At the new Ace Hotel in Brooklyn, each room is a gallery
'Textiles: A Group Show,' featuring custom work from local artists, is on public display through October
Although most museums discourage patrons from touching the art, the crowd at the recent opening for the groovy “Textiles: A Group Show” at the Ace Brooklyn is encouraged to get all up in there. While visitors sip wine at the garden bar, artist Cynthia Alberto and a team of dancers stroll through the hotel lobby cloaked in woven cocoons—an extension of Alberto’s dynamic Techno Love Series. As the night draws to a close, the dancers shed their cocoons and invite guests to don the wearable art.
Meanwhile, an ivory shell by Paige Martin hangs near the ceiling, a warm light emanating from its core. A technicolor boulder by Tamika Rivera sits calmly at the gallery entrance, almost inviting guests to hug it.
“Textiles: A Group Show,” which opened Thursday and is on view through October, represents both emerging artists and New York veterans. The textiles themselves comprise a range of materials and techniques, engaging with activism, healing, personal history, and cultural mythology.
The artists featured in the gallery are responsible for a museum’s worth of custom art pieces hung throughout each room of the hotel—the latest chapter in Ace’s design-oriented approach to hospitality: 287 pieces make up the in-room collection, and the custom artworks are permanent installations in the gallery space.
Caroline Kaufman’s playful tufted art carries a sense of nostalgia and childhood wonder. Sagarika Sundaram’s visceral felted tapestries investigate the materiality of wool and its relationship to human biology and psyche. Chi Nguyễn’s fiber art reflects on race, feminism, economic justice, immigrant rights, and reproductive justice; while Rowan Renee’s intricate archival work examines how queer identity is mediated by the law.
Out of the hotel room, into the public eye
Ace Hotel Brooklyn is shaping up to be a hub for cultural events: On September 23, the Hotel garden will host Club WONDER, the first in a series of poetry readings organized by New York based WONDER Press. Black Folks in Design will inhabit the gallery in November, and the textile series will conclude with experimental work from the Textile Arts Center in December.

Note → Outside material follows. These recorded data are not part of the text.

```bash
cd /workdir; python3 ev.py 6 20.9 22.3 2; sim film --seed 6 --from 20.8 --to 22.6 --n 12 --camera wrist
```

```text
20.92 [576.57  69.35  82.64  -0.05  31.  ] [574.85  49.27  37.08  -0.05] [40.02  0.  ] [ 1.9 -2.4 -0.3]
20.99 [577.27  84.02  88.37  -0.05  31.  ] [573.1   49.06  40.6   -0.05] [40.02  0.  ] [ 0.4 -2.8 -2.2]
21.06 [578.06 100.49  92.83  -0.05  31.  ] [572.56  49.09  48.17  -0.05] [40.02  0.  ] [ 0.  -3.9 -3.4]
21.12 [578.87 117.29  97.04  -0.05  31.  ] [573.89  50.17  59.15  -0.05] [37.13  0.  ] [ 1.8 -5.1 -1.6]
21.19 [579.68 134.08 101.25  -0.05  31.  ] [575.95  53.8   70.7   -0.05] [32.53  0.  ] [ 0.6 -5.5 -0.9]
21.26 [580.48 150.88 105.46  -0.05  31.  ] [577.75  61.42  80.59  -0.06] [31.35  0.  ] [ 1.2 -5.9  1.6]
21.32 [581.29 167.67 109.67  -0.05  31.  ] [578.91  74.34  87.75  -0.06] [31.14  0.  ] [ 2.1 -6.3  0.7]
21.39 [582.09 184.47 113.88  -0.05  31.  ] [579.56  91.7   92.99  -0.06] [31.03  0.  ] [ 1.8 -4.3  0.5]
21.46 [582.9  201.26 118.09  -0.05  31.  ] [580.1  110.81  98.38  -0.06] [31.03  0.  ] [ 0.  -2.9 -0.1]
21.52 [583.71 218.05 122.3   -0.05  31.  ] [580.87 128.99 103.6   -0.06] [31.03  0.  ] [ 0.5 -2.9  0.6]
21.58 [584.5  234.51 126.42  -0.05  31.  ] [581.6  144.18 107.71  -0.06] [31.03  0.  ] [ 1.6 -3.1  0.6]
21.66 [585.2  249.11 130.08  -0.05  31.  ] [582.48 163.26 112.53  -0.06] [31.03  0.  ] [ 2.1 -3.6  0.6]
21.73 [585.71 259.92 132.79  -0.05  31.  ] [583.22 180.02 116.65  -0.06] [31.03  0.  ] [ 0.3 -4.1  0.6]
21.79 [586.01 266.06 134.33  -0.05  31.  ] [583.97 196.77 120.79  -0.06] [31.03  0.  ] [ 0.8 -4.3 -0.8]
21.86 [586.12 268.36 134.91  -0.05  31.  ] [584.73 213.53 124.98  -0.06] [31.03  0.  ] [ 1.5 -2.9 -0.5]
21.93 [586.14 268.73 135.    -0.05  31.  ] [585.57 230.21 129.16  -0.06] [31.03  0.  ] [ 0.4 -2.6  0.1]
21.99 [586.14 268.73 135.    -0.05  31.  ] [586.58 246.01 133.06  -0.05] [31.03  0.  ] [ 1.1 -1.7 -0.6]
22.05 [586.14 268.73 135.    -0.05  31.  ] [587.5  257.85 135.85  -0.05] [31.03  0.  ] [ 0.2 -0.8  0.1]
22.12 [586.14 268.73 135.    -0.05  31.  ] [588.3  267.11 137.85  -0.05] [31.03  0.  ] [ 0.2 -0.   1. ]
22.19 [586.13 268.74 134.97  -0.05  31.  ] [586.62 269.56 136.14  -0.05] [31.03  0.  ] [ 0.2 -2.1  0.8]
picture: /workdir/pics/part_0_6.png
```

Ace invited artist Niki Tsukamoto to curate their in-room artist initiative back in 2019. Tsukamoto, who has worked in fiber for over 20 years and is the co-founder of Lookout & Wonderland Workshop, decided to root the project in the surrounding borough.
“I have a deep love for Brooklyn and a real, personal connection with the fiber arts community here,” she says. “My goal was to cultivate a true sense of community around the property.”
Twenty-four artists produced work for the in-room program, along with 13 artists from Weaving Hand, a Brooklyn based weaving studio and healing arts center. Both Niki and her partner, Yusuke Tsukamoto, contributed pieces via Lookout & Wonderland.
Throughout the curation process, Tsukamoto worked closely with each artist to design work that would harmonize with their interior habitats. She briefed the artists on the materiality, size, and color palette of each room, but emphasized the importance of their individual visions. Unlike the homogeneous design of a typical hotel, the rooms in Ace Brooklyn are unique and varied in their layouts. In certain “irregular” rooms that lacked wall space, Tsukamoto was able to collaborate with artists on site-specific installations.
For Tsukamoto and Marie van Eersel, cultural programmer at Ace New York and Ace Brooklyn, it was essential to draw the artists out of the hotel rooms and into the public eye. The gallery opening marked a culmination of efforts from a community of working artists, many whose practice has been deeply affected by the pandemic. “People came to support their friends. Artists that have moved upstate drove four hours to come down and be at the opening,” Tsukamoto says. “It was a beautiful thing to see.”
Van Eersel has invited the textile collective to host workshops in the gallery space and encourages the group to propose new installments throughout the year.
“Creating cultural programming in a hotel means bringing art and culture to a space that is alive–it is an ecosystem of its own,” says van Eersel. “You are dealing with a space that has its own rules and agenda, but that presents tremendous creative opportunities.”